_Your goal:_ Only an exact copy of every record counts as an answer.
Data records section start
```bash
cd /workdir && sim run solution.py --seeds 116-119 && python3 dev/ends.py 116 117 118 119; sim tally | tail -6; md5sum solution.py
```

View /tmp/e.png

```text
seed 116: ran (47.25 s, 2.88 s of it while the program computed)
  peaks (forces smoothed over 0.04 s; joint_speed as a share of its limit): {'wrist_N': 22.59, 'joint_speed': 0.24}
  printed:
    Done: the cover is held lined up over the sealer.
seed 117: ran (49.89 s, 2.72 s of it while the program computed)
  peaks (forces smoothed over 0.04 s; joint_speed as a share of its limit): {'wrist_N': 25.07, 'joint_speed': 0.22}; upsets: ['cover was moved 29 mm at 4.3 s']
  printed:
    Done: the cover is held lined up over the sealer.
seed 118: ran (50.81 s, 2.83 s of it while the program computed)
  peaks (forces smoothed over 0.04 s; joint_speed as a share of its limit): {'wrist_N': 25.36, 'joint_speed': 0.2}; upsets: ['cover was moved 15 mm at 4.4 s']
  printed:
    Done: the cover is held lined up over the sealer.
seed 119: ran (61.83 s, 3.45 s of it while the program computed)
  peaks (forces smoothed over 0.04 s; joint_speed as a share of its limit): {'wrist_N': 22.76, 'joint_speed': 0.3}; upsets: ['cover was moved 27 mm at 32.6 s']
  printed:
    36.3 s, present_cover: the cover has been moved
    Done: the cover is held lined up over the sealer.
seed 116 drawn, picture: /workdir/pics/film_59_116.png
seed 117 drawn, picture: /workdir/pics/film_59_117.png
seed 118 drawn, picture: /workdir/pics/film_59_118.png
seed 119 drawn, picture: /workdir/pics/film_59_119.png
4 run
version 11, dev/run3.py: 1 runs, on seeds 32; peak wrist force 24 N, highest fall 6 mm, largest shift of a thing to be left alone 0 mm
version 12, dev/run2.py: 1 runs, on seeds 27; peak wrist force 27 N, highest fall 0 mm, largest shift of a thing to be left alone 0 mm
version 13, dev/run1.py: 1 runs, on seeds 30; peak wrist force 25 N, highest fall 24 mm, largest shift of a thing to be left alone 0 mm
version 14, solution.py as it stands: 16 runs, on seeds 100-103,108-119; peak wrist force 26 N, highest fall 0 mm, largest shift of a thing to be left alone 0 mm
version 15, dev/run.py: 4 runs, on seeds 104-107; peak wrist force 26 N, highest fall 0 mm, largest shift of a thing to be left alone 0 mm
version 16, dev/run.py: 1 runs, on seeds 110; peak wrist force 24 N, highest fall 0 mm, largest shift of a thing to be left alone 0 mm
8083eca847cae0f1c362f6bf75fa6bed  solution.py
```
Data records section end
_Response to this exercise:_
```bash
cd /workdir && sim run solution.py --seeds 116-119 && python3 dev/ends.py 116 117 118 119; sim tally | tail -6; md5sum solution.py
```

View /tmp/e.png

```text
seed 116: ran (47.25 s, 2.88 s of it while the program computed)
  peaks (forces smoothed over 0.04 s; joint_speed as a share of its limit): {'wrist_N': 22.59, 'joint_speed': 0.24}
  printed:
    Done: the cover is held lined up over the sealer.
seed 117: ran (49.89 s, 2.72 s of it while the program computed)
  peaks (forces smoothed over 0.04 s; joint_speed as a share of its limit): {'wrist_N': 25.07, 'joint_speed': 0.22}; upsets: ['cover was moved 29 mm at 4.3 s']
  printed:
    Done: the cover is held lined up over the sealer.
seed 118: ran (50.81 s, 2.83 s of it while the program computed)
  peaks (forces smoothed over 0.04 s; joint_speed as a share of its limit): {'wrist_N': 25.36, 'joint_speed': 0.2}; upsets: ['cover was moved 15 mm at 4.4 s']
  printed:
    Done: the cover is held lined up over the sealer.
seed 119: ran (61.83 s, 3.45 s of it while the program computed)
  peaks (forces smoothed over 0.04 s; joint_speed as a share of its limit): {'wrist_N': 22.76, 'joint_speed': 0.3}; upsets: ['cover was moved 27 mm at 32.6 s']
  printed:
    36.3 s, present_cover: the cover has been moved
    Done: the cover is held lined up over the sealer.
seed 116 drawn, picture: /workdir/pics/film_59_116.png
seed 117 drawn, picture: /workdir/pics/film_59_117.png
seed 118 drawn, picture: /workdir/pics/film_59_118.png
seed 119 drawn, picture: /workdir/pics/film_59_119.png
4 run
version 11, dev/run3.py: 1 runs, on seeds 32; peak wrist force 24 N, highest fall 6 mm, largest shift of a thing to be left alone 0 mm
version 12, dev/run2.py: 1 runs, on seeds 27; peak wrist force 27 N, highest fall 0 mm, largest shift of a thing to be left alone 0 mm
version 13, dev/run1.py: 1 runs, on seeds 30; peak wrist force 25 N, highest fall 24 mm, largest shift of a thing to be left alone 0 mm
version 14, solution.py as it stands: 16 runs, on seeds 100-103,108-119; peak wrist force 26 N, highest fall 0 mm, largest shift of a thing to be left alone 0 mm
version 15, dev/run.py: 4 runs, on seeds 104-107; peak wrist force 26 N, highest fall 0 mm, largest shift of a thing to be left alone 0 mm
version 16, dev/run.py: 1 runs, on seeds 110; peak wrist force 24 N, highest fall 0 mm, largest shift of a thing to be left alone 0 mm
8083eca847cae0f1c362f6bf75fa6bed  solution.py
```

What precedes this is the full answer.